Le dossier du coup d’État manqué du 7 décembre 2025 connaît un nouveau développement judiciaire, avec la mise sous mandat de dépôt de Alassane Tigri.
Interpellé dans la soirée du mercredi 28 janvier 2026, l’ex-ministre des Sports, Alassane Tigri, cadre du parti d’opposition Les Démocrates, a été présenté le jeudi 29 janvier devant le juge d’instruction et le juge des libertés et de la détention de la CRIET, à la suite de l’exécution d’un mandat d’arrêt dans l’affaire de coup d’État manqué.
Cette mesure intervient après plusieurs convocations restées sans suite, dans le cadre de l’enquête sur la tentative de putsch attribuée à son frère, le lieutenant-colonel Pascal Tigri. Aperçu vers 17h30 à son arrivée à la CRIET, Alassane Tigri était escorté par deux policiers en civil. Visiblement éprouvé, il a été conduit en salle d’audience pour être entendu à partir de 19h30, assisté de son avocat.
Selon des informations relayées par Libre Express, l’ex-ministre aurait déclaré aux magistrats avoir reçu, la veille des événements, un appel téléphonique de son frère lui demandant où il se trouvait. Il affirme avoir répondu qu’il était à Tanguiéta, leur ville natale, avant que l’appel ne soit brusquement interrompu. Alassane Tigri soutient ne pas avoir cherché à comprendre la raison de cet appel et dit avoir découvert la tentative de coup d’État le lendemain à travers les médias. Craignant pour sa sécurité, il affirme avoir quitté son lieu de résidence après les faits.
À l’issue de l’audition, le parquet spécial de la CRIET a requis son placement en détention préventive. Le juge des libertés et de la détention a finalement décerné un mandat de dépôt contre l’ancien ministre, dont le dossier est désormais renvoyé devant la commission d’instruction.
Au lendemain du putsch manqué, Alassane Tigri avait publiquement condamné les événements, appelant à l’unité nationale et rejetant toute implication personnelle. Il avait également dénoncé ce qu’il qualifiait d’accusations diffamatoires à son encontre, réaffirmant l’attachement de son parti à la paix et au rejet de toute prise de pouvoir par la force.

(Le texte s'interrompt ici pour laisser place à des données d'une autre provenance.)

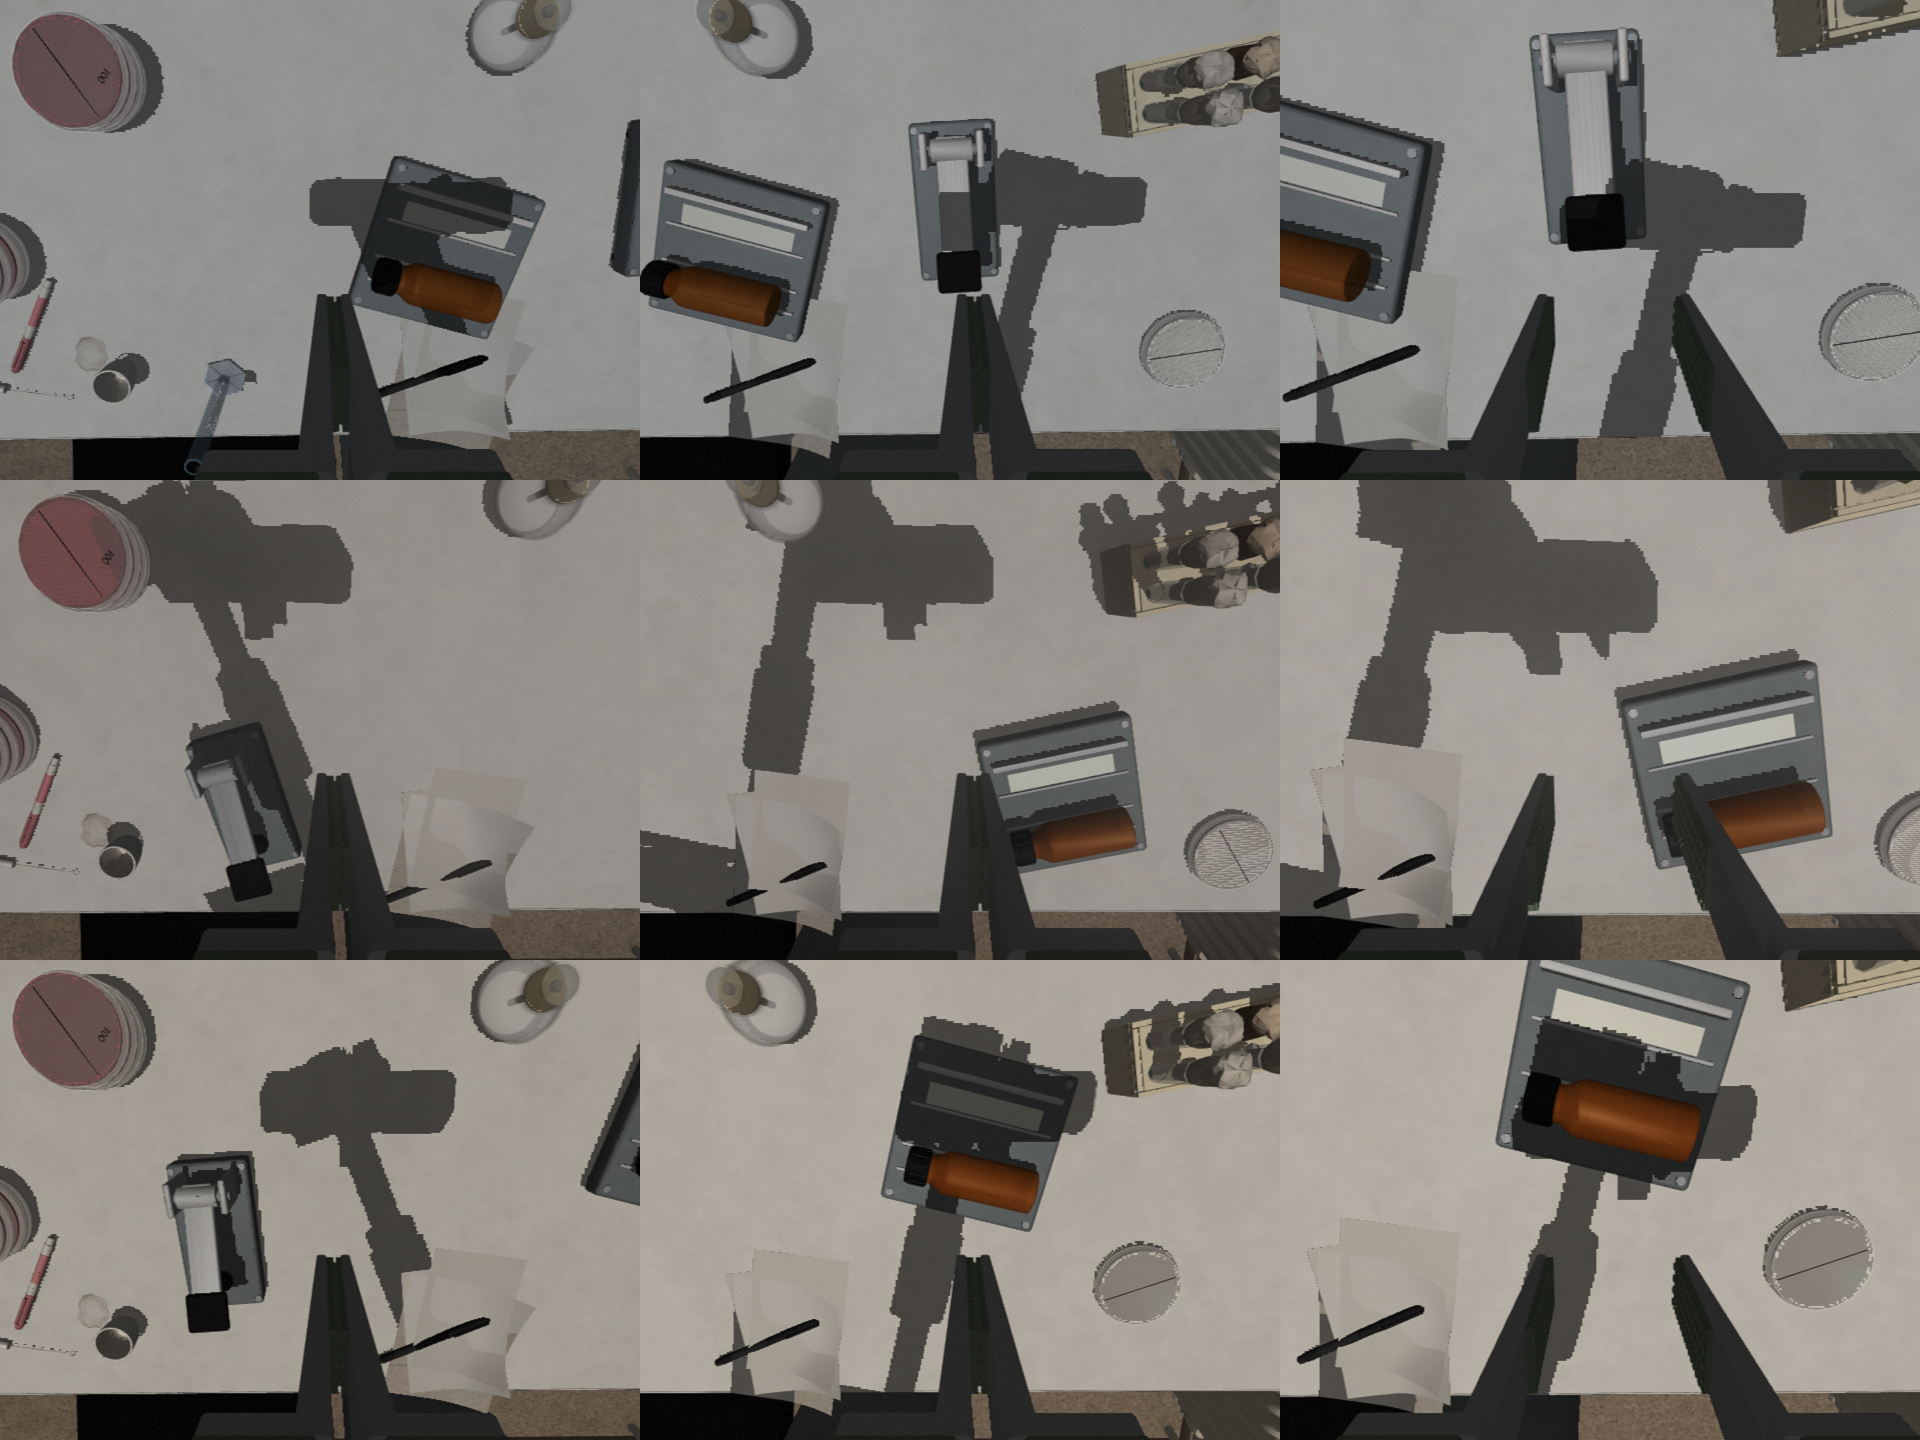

Parallèlement, cette affaire a conduit à l’interpellation d’au moins une trentaine de militaires, actuellement détenus pour atteinte à la sûreté de l’État et intelligence avec une puissance étrangère. Des figures politiques ont également été touchées, dont l’ancien ministre Candide Azannaï, lui aussi placé sous mandat de dépôt. L’enquête se poursuit et le dossier reste en instruction.